(Foto: Congreso)
(Foto: Congreso)

La situación del presidente del Congreso, Alejandro Soto, se está tornando insostenible. Las instituciones llamadas a controlar, denunciar e investigar, como la Contraloría General de la República, la Procuraduría General del Estado y la Fiscalía ya pusieron en marcha sus mecanismos para indagar posibles faltas graves cometidas por el apepista que incluso tendrían alcance penal.

Es decir, no estaríamos hablando solo de cuestionamientos de carácter ético, que sobran a estas alturas de su breve gestión sino de actos dolosos como haber dispuesto de dineros de sus trabajadores en beneficio personal –campañas publicitarias en redes sociales, por ejemplo– y haber contratado en su despacho a la hermana de su entonces pareja sentimental.

Acusaciones que, de comprobarse, lo descalificarían totalmente para el alto cargo que se encuentra desempeñando. Un presidente del Congreso involucrado en delitos de esta naturaleza sería lo último que le faltaría a la institución de la Plaza Bolívar –y por supuesto a la imagen de la democracia peruana– para terminar de caer en el más completo descrédito, en beneficio, para empezar, de las fuerzas oscuras del extremismo.
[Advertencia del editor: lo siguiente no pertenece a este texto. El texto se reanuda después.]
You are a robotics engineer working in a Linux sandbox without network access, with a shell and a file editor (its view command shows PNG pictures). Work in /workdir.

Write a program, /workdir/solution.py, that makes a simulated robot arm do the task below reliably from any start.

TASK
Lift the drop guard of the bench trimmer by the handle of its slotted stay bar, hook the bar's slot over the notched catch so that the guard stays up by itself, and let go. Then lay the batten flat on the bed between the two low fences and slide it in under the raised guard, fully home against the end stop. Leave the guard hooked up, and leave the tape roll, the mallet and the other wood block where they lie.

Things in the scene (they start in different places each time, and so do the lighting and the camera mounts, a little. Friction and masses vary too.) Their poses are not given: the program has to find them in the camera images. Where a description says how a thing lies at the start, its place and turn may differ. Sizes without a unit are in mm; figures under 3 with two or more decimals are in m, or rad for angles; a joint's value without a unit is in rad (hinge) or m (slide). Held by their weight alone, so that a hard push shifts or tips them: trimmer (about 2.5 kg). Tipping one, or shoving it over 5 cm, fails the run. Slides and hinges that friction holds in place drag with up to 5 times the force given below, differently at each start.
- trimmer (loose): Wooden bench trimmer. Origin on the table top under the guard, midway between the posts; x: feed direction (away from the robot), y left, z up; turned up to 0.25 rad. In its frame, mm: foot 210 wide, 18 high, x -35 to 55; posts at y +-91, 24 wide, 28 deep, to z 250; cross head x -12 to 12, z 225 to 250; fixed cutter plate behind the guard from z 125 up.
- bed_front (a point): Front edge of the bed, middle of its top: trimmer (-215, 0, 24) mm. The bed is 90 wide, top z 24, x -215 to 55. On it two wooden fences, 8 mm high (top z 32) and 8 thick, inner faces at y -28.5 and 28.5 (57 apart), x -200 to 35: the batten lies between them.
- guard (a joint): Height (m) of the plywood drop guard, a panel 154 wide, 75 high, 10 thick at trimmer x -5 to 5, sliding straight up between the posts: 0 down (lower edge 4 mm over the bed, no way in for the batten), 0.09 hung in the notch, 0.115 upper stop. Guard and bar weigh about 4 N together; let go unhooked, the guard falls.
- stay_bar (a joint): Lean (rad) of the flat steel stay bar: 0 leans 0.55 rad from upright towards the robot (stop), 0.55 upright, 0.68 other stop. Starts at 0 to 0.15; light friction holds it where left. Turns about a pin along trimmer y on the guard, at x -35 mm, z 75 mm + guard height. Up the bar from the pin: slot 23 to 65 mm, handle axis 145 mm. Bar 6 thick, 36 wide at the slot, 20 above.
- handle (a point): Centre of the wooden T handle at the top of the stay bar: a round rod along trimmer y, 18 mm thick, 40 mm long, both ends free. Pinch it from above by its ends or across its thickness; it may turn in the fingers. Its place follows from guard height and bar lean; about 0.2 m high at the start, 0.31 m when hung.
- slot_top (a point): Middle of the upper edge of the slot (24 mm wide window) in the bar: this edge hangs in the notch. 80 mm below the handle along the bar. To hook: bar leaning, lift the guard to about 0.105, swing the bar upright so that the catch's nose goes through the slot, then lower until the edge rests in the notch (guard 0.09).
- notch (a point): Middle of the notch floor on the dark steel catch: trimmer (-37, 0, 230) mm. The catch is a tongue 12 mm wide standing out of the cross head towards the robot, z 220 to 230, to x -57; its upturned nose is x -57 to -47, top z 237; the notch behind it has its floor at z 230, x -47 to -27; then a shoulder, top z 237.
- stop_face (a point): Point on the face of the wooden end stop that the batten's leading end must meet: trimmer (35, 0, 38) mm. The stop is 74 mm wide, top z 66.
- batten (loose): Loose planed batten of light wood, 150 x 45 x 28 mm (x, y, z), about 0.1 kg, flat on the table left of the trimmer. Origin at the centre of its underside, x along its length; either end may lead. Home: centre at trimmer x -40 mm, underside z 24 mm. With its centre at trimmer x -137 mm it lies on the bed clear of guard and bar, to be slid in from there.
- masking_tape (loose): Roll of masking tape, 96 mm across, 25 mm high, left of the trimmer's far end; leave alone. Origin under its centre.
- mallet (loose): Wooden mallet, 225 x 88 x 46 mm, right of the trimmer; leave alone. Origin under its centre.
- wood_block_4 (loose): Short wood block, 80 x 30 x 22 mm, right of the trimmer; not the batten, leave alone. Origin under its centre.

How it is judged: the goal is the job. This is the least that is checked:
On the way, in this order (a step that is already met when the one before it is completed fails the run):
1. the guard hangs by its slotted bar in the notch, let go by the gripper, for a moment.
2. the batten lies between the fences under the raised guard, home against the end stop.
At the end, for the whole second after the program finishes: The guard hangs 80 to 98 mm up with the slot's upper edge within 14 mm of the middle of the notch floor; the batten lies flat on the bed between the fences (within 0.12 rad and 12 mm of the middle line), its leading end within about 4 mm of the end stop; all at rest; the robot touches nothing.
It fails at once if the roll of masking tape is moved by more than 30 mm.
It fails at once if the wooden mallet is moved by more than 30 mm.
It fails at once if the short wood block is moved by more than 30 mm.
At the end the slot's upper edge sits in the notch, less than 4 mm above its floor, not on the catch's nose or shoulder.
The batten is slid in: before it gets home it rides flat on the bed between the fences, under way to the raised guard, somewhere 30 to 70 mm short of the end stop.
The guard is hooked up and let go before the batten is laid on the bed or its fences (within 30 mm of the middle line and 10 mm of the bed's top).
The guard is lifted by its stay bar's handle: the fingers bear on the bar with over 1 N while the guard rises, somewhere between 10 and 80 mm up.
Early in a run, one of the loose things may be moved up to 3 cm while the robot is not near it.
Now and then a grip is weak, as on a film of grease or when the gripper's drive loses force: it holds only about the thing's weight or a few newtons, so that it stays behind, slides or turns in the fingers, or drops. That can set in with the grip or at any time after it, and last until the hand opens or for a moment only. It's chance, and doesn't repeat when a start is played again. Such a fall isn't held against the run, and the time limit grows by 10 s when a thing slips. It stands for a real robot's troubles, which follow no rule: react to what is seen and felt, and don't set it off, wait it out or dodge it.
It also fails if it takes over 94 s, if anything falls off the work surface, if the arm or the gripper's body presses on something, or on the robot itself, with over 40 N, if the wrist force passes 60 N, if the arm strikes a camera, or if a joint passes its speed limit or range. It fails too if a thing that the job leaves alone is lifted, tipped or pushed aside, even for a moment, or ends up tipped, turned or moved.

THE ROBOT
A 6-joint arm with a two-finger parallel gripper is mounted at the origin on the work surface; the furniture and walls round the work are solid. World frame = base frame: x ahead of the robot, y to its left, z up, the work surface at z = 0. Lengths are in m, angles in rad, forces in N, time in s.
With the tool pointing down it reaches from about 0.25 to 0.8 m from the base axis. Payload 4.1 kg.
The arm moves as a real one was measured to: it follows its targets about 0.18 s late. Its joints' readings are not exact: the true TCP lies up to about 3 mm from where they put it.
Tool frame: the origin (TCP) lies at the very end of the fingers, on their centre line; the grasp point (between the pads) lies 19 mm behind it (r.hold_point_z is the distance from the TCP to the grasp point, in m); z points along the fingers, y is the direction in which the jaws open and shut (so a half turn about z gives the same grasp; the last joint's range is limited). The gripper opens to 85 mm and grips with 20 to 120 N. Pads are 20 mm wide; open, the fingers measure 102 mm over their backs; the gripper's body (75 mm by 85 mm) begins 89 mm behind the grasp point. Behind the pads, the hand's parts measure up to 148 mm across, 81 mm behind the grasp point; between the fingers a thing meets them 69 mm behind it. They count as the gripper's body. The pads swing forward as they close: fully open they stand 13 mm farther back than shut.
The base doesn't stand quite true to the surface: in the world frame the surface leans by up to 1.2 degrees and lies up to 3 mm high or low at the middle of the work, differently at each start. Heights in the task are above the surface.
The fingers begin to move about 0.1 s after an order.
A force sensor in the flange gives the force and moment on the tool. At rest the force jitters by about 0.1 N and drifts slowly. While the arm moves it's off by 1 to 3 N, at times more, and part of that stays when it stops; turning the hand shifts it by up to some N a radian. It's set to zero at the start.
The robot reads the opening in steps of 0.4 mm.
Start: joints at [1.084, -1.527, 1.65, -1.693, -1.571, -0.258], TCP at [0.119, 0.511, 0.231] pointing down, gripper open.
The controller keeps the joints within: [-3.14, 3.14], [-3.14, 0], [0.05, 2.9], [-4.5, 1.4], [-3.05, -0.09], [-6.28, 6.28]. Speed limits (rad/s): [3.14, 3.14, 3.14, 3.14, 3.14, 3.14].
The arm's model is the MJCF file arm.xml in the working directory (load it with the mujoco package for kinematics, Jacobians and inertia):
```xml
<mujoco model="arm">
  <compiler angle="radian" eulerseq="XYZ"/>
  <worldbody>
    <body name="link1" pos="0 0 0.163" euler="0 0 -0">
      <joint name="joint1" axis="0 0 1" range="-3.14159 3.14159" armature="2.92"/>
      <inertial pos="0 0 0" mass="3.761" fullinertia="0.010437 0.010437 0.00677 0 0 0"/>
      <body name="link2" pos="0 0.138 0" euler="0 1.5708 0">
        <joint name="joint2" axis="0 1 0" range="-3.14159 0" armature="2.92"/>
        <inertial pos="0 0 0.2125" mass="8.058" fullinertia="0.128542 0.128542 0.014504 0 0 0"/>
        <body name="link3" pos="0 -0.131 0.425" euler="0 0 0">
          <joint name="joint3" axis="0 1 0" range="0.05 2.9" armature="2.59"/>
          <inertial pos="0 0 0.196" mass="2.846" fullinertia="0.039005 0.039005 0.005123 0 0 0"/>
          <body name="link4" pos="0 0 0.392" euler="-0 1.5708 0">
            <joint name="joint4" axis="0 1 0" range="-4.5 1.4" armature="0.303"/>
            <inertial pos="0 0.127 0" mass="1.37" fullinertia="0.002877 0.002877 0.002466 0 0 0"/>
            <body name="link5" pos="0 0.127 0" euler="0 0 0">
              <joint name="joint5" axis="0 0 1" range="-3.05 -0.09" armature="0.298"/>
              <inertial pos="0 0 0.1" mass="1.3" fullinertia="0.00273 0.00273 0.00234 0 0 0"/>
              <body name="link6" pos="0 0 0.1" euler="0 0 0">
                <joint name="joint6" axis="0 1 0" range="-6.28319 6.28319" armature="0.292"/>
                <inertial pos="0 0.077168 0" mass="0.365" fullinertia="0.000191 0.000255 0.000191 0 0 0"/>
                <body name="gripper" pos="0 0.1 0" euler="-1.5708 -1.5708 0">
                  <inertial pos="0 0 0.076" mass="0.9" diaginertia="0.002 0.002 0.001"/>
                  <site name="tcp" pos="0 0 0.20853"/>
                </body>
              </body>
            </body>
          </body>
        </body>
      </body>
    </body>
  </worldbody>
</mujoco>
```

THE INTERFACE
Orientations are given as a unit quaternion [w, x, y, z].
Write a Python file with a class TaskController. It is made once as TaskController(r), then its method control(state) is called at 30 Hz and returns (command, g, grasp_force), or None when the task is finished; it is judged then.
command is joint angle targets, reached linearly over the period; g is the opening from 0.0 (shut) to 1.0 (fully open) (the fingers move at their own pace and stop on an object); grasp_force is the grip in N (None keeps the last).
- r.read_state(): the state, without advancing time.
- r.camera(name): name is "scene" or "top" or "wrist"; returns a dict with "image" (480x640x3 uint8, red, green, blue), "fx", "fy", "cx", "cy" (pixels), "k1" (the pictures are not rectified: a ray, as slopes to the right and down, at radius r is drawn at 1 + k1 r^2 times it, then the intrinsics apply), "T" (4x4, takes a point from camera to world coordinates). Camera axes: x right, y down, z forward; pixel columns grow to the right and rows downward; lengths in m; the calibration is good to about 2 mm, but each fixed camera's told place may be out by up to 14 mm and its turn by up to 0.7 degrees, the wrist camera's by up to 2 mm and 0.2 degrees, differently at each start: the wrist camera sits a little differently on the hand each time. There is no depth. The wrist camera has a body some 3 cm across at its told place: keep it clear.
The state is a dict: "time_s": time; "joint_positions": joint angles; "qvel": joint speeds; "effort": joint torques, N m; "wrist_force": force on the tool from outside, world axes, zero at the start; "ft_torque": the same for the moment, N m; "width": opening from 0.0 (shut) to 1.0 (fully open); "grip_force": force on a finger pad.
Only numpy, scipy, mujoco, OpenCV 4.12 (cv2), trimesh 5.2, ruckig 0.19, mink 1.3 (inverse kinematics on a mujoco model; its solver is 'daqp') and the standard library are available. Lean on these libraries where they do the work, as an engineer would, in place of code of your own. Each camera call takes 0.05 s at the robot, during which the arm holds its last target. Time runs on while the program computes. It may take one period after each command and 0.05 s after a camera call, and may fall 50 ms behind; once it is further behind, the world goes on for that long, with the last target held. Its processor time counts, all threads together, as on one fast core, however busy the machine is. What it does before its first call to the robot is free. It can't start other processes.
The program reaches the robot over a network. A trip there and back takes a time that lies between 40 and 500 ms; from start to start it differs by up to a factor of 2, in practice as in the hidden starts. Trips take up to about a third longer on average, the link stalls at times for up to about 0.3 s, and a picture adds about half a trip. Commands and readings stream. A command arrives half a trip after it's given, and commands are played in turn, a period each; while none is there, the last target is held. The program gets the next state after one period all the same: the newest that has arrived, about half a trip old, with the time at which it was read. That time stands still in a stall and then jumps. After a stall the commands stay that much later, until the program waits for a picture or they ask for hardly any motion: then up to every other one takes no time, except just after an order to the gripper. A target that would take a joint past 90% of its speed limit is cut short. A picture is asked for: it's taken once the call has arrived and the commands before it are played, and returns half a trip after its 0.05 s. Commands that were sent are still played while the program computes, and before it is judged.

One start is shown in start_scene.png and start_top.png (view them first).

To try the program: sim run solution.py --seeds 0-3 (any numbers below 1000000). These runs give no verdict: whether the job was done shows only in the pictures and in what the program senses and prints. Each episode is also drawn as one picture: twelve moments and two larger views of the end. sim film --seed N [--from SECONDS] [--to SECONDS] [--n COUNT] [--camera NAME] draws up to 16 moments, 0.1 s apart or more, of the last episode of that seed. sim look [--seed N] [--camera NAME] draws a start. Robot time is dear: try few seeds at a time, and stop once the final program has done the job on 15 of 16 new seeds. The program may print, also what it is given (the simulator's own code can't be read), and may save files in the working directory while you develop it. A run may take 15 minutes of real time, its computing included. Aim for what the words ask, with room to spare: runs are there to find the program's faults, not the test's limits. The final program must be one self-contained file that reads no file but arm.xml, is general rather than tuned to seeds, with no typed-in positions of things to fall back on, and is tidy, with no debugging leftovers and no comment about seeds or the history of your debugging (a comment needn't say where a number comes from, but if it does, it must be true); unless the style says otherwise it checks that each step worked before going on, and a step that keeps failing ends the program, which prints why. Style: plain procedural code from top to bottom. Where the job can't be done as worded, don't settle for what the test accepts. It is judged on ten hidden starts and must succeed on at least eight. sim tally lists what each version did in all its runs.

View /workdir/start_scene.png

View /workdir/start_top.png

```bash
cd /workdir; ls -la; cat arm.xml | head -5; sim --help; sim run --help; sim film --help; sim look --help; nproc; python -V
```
Ello, porque en lugar del resobado facilismo de echarle toda la culpa de sus males a la prensa independiente, debería evaluar su situación y la manera en que está arrastrando al Congreso hacia un desprestigio que incluso debilita la institucionalidad del país, de por sí ya bastante erosionada con el comportamiento y las medidas que el propio Poder Legislativo ha venido promoviendo desde su instalación.

No es necesario volver a describir el rosario de ‘mochasueldos’, contrarreformas o lobbies que operan con la más descarada impunidad en este Parlamento, para explicar la gravedad de que en el hemiciclo se pasen por agüita tibia acusaciones tan serias.

Gran parte de la culpa de este nuevo desaguisado es del líder del partido al que pertenece Soto, César Acuña, quien lo puso como candidato cuando tenía otras opciones con mayor trayectoria y menos cuestionamientos, como el exministro Eduardo Salhuana. Y, cómo no, del cinismo de la bancada fujimorista que lo apoya casi como encogiéndose de hombros ante el cúmulo de denuncias que rodean al susodicho.

El Congreso de la República es, una vez más, protagonista de un escándalo de proporciones. El daño que le están haciendo a la democracia es enorme.